An Israeli military guard tower - with surveillance cameras and two robotic guns that can fire tear gas, stun grenades and sponge-tipped bullets - watches over the Aroub refugee camp in the West Bank. Photo / Mahmoud Illean, AP
OPINION
Recently, there have been calls for resetting our foreign policy with respect to Israel.
For decades now, New Zealand has founded its policy on Israel on the idea of a two-state solution: the idea that a Palestinian Arab state could exist in peace alongside the modern stateof Israel.

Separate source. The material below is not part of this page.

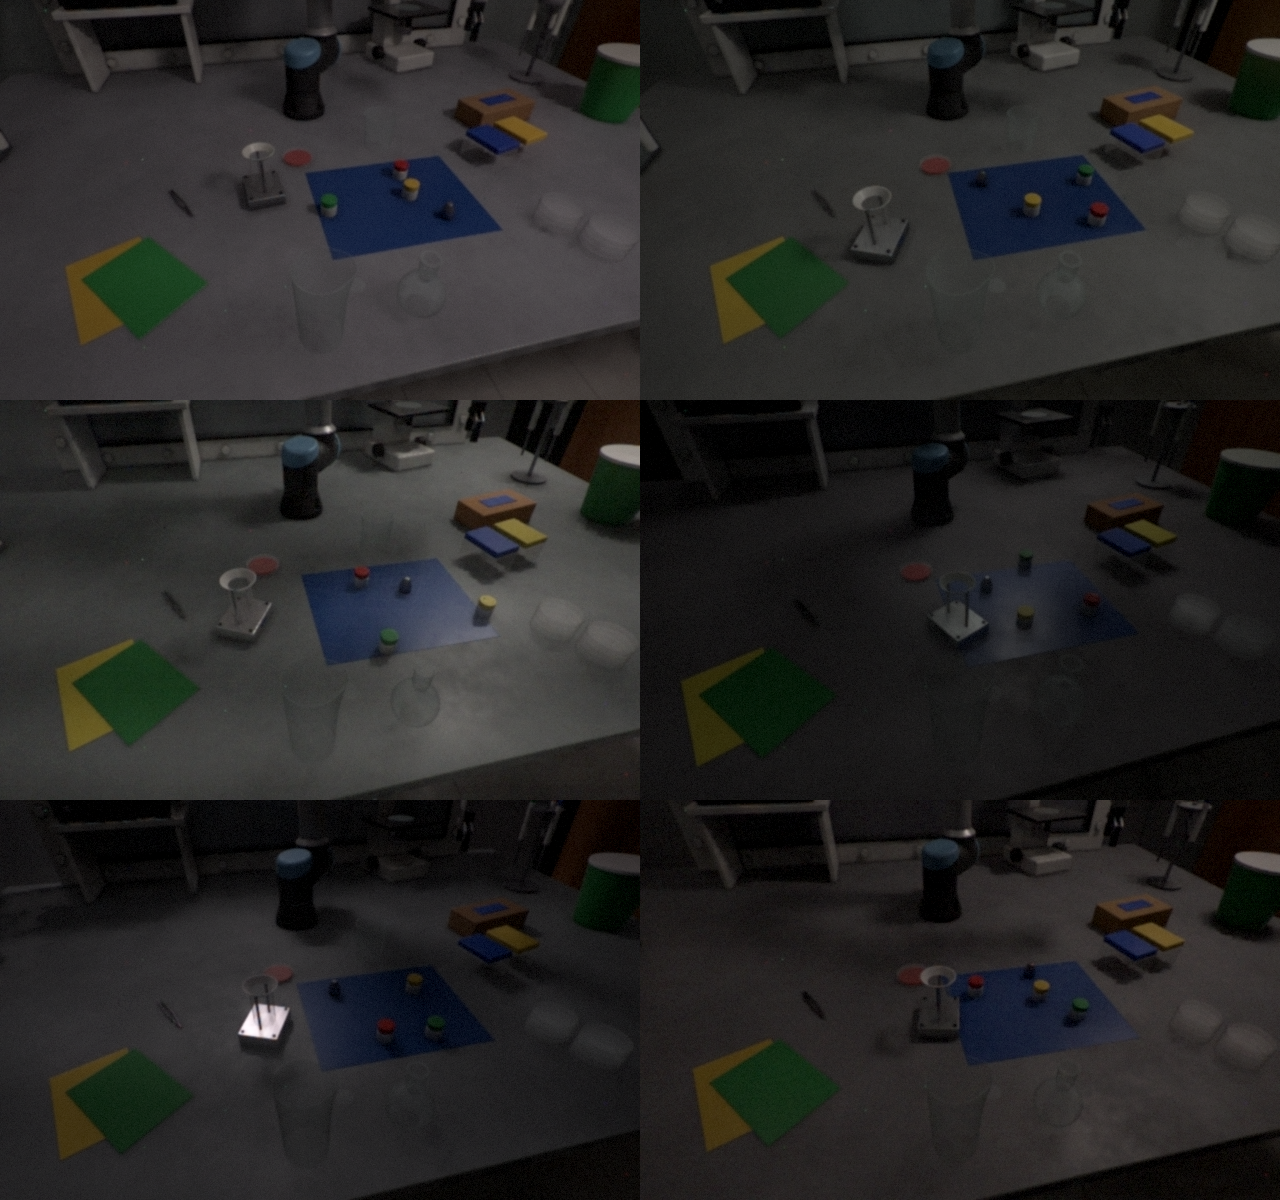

This idea is dependent on a number of assumptions: That the Palestinian leadership is interested in peaceful co-existence with the Jewish people; that peace in the Middle East is predicated on the establishment of a Palestinian State based on pre-1967 borders; and that the Palestinian leadership are more interested in the welfare and prosperity of its people than they are interested in the destruction of Israel and its people.
We have sufficient history to see that each of these assumptions has been proven wrong. Time and again, each Palestinian regime has shown that it has no appetite for peaceful co-existence with Israel.
The language in the Arab rhetoric is clear: the annihilation of the State of Israel is the end goal, and that relentless and deadly violence will be pursued until this goal is achieved. It is an all-or-nothing philosophy that is prepared to grind its own people into perpetual poverty and suffering.
During the 2000 Camp David Summit, the Palestinians were offered nearly all of their demands. Amongst anyone who is familiar with such negotiations between people, a truly remarkable offer.
Yet the Palestinians declined it, setting off the second intifada. The Gaza peace-for-land deal only resulted in even more violence. The Palestinians have now received more foreign aid than Europe to rebuild after the Second World War.
And what have they done with it? They have used it to fund hatred, murder and misery.
The Abrahamic Accords have shown that there is an appetite for peace in the Middle East.
The normalisation of Israel’s relations with Sudan, Morocco, the United Arab Emirates, Bahrain, Oman and Jordan shows this. Even Saudi Arabia has allowed Israeli civilian aircraft to fly through its airspace.
These are monumental signs that the other Arab Middle Eastern nations are tiring of Palestinian narrow-mindedness.
The current Palestinian regime will try to turn us against Israel by accusing it of not holding to Western liberal values while pushing a totalitarian society within their own jurisdictions.
Today, Israel is a shining light in the totalitarian darkness of the Middle East. It demonstrates that Middle Eastern peoples can live together in a true democracy, where their vote counts, where there is no threat of governmental coercion as to how they can vote, where one’s civil liberties are protected by law, where its citizens have access to healthcare, education and state welfare assistance, where Palestinian Arabs can study law and fight for justice, where people can truly live and become whatever they lawfully wish.
The Palestinian Regime needs to understand that its current goal of annihilating Israel, by fostering a grievance industry that enriches its leaders through the suffering of its people, has been discredited.
New Zealand has to reset its foreign policy in regard to the Middle East.
Only by showing that this current regime has no credibility, will a new regime emerge that is free of corruption and willing to enter into genuine peace negotiations with Israel.
Only by strengthening our trade and diplomatic relations with Israel will we positively reinforce the regional behaviours we so desire.
We do need a foreign policy reset.
We would be fools to continue to persist with the current policy that superficially shows even-handed support to the Palestinian Arabs, and yet has had so little success in bringing peace over so many generations.
- Tony Kan is the president, NZ Friends of Israel Association Inc.